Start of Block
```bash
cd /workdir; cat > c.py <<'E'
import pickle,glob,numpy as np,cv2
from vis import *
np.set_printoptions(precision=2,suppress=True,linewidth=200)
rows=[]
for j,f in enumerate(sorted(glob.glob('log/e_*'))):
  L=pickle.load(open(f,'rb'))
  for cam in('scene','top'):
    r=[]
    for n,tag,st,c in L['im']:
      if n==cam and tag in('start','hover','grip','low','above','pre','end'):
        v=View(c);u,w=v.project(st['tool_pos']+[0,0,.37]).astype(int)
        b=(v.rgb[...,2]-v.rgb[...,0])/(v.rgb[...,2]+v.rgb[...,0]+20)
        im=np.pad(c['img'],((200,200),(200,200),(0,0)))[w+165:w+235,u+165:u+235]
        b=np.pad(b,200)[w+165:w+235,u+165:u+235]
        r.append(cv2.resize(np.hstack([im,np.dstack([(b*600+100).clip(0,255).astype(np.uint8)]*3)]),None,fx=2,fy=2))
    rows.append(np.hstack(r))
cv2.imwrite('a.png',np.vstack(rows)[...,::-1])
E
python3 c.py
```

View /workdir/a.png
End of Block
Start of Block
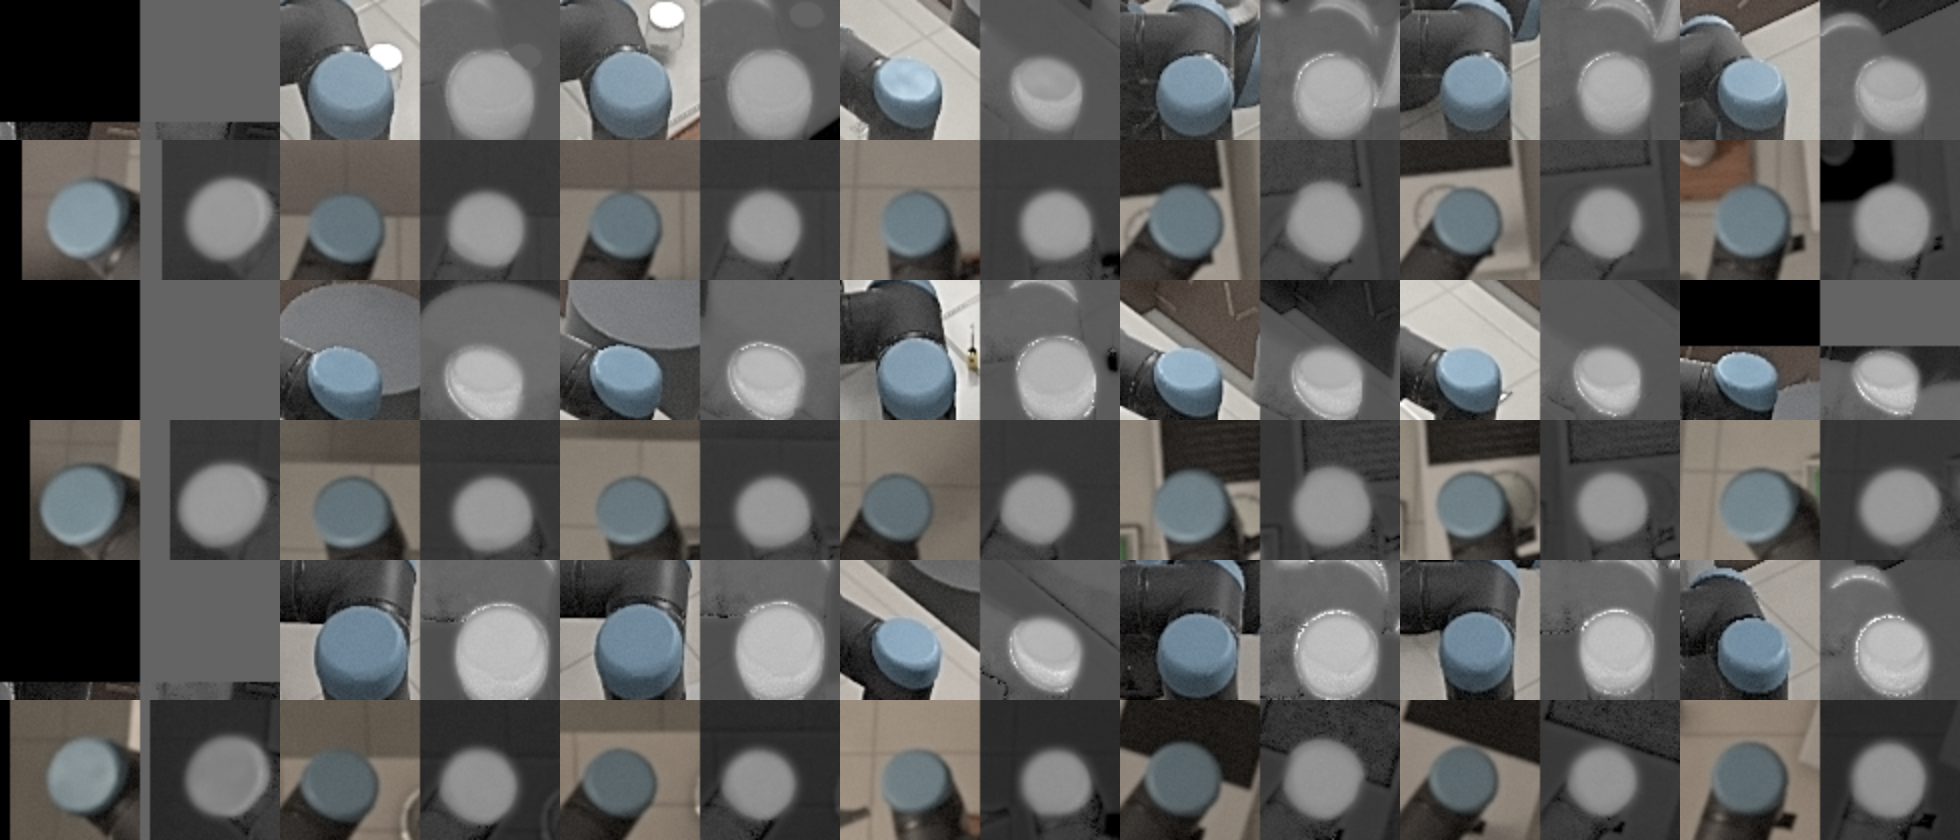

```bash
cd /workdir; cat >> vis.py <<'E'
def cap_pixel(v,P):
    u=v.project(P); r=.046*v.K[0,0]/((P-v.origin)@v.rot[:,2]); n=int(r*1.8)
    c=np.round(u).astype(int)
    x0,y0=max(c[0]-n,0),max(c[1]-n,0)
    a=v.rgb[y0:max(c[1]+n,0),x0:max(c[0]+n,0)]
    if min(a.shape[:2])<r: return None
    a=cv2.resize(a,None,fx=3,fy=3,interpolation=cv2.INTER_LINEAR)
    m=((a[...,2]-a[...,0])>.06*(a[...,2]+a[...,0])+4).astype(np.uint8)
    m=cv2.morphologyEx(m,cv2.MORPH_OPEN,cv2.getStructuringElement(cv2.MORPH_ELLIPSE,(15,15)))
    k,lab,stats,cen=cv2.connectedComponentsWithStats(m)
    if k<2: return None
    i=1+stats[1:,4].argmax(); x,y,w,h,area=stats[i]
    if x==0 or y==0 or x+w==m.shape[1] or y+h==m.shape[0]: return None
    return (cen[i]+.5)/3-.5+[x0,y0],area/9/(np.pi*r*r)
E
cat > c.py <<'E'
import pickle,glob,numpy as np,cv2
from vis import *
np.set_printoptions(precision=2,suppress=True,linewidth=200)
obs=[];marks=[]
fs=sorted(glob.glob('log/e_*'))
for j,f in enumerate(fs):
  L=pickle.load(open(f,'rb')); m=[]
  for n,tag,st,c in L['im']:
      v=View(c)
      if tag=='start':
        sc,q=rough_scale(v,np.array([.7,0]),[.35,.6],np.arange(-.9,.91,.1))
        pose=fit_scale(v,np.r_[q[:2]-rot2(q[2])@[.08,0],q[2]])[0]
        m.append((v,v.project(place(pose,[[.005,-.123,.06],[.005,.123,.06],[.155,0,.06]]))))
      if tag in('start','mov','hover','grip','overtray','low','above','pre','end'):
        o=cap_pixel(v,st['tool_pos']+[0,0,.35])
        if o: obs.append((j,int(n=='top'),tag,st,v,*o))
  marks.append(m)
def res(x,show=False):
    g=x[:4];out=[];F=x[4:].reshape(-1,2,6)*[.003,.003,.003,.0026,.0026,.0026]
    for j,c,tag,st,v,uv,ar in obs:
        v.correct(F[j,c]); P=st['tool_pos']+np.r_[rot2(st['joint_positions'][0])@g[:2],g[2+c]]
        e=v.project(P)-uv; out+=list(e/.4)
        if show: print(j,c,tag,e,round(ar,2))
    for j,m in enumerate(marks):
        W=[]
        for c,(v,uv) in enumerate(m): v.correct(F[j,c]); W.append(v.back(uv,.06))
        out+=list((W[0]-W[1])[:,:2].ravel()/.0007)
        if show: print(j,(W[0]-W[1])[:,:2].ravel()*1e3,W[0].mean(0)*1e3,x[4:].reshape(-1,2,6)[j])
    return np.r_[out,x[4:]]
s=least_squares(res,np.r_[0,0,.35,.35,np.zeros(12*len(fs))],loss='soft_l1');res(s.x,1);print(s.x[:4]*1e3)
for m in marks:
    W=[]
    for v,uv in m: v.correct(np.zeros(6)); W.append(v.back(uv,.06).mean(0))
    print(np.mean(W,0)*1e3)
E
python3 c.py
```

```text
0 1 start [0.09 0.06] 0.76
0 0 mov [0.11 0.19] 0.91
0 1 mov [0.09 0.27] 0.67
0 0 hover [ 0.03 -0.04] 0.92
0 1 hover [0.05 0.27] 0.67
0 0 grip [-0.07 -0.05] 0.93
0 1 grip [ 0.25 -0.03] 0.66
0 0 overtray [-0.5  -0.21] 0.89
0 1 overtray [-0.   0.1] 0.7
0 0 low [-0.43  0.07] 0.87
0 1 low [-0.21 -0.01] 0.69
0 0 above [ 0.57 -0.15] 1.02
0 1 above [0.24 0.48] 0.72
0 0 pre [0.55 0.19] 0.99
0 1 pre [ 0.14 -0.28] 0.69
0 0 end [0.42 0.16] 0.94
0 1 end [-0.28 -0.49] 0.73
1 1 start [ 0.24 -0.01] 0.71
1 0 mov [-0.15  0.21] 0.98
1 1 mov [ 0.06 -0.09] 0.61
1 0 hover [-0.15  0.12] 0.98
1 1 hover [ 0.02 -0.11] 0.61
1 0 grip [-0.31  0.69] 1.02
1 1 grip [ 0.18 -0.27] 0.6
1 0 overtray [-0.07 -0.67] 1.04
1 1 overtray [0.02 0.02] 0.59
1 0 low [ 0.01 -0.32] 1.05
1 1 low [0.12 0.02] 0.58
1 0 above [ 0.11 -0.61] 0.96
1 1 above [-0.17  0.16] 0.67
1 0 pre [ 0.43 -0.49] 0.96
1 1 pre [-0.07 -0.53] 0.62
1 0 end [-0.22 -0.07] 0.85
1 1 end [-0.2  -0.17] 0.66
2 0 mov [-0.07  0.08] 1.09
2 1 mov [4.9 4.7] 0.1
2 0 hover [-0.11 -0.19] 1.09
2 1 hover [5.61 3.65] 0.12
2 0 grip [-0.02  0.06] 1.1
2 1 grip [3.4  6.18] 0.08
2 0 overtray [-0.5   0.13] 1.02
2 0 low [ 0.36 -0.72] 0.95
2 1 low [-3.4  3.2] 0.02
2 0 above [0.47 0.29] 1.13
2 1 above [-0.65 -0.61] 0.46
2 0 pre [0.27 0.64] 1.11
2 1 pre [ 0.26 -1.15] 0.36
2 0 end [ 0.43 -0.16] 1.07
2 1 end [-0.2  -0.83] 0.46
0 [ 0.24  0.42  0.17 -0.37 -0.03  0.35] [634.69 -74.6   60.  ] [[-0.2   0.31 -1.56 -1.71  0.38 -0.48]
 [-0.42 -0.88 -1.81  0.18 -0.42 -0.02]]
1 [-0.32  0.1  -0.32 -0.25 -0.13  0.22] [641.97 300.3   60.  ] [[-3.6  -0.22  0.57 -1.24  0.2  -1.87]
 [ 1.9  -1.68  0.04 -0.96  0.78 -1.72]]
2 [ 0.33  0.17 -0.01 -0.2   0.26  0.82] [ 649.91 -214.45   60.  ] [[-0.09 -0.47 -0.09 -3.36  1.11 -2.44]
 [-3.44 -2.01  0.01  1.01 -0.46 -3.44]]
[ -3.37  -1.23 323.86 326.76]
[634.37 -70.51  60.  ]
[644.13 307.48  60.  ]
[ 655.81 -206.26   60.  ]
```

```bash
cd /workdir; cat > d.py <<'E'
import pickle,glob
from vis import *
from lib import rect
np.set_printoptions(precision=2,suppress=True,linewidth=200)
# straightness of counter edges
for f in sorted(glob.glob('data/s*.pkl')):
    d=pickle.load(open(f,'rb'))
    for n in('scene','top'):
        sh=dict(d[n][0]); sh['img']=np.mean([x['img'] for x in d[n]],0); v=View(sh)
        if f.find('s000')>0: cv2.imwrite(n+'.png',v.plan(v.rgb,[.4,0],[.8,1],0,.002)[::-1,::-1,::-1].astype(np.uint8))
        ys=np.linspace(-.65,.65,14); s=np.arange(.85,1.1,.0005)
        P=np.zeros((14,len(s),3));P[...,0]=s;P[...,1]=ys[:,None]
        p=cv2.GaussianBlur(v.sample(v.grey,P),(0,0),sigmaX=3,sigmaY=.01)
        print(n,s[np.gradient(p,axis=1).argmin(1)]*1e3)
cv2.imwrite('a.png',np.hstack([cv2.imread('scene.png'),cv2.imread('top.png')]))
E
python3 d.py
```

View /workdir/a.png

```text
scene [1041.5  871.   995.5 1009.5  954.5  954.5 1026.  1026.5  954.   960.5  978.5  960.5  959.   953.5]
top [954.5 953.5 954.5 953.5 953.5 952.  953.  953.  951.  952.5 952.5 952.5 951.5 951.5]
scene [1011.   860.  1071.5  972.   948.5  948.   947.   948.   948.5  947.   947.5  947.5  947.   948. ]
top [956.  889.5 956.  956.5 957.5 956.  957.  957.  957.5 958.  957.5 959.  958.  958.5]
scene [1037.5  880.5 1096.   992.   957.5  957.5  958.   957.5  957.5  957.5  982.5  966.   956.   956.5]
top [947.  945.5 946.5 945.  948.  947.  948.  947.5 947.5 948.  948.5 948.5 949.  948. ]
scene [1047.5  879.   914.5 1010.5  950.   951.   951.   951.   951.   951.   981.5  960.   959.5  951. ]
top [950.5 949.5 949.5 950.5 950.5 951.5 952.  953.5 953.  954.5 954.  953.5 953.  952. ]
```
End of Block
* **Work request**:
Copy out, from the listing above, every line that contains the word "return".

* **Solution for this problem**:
    if min(a.shape[:2])<r: return None
    if k<2: return None
    if x==0 or y==0 or x+w==m.shape[1] or y+h==m.shape[0]: return None
    return (cen[i]+.5)/3-.5+[x0,y0],area/9/(np.pi*r*r)
    return np.r_[out,x[4:]]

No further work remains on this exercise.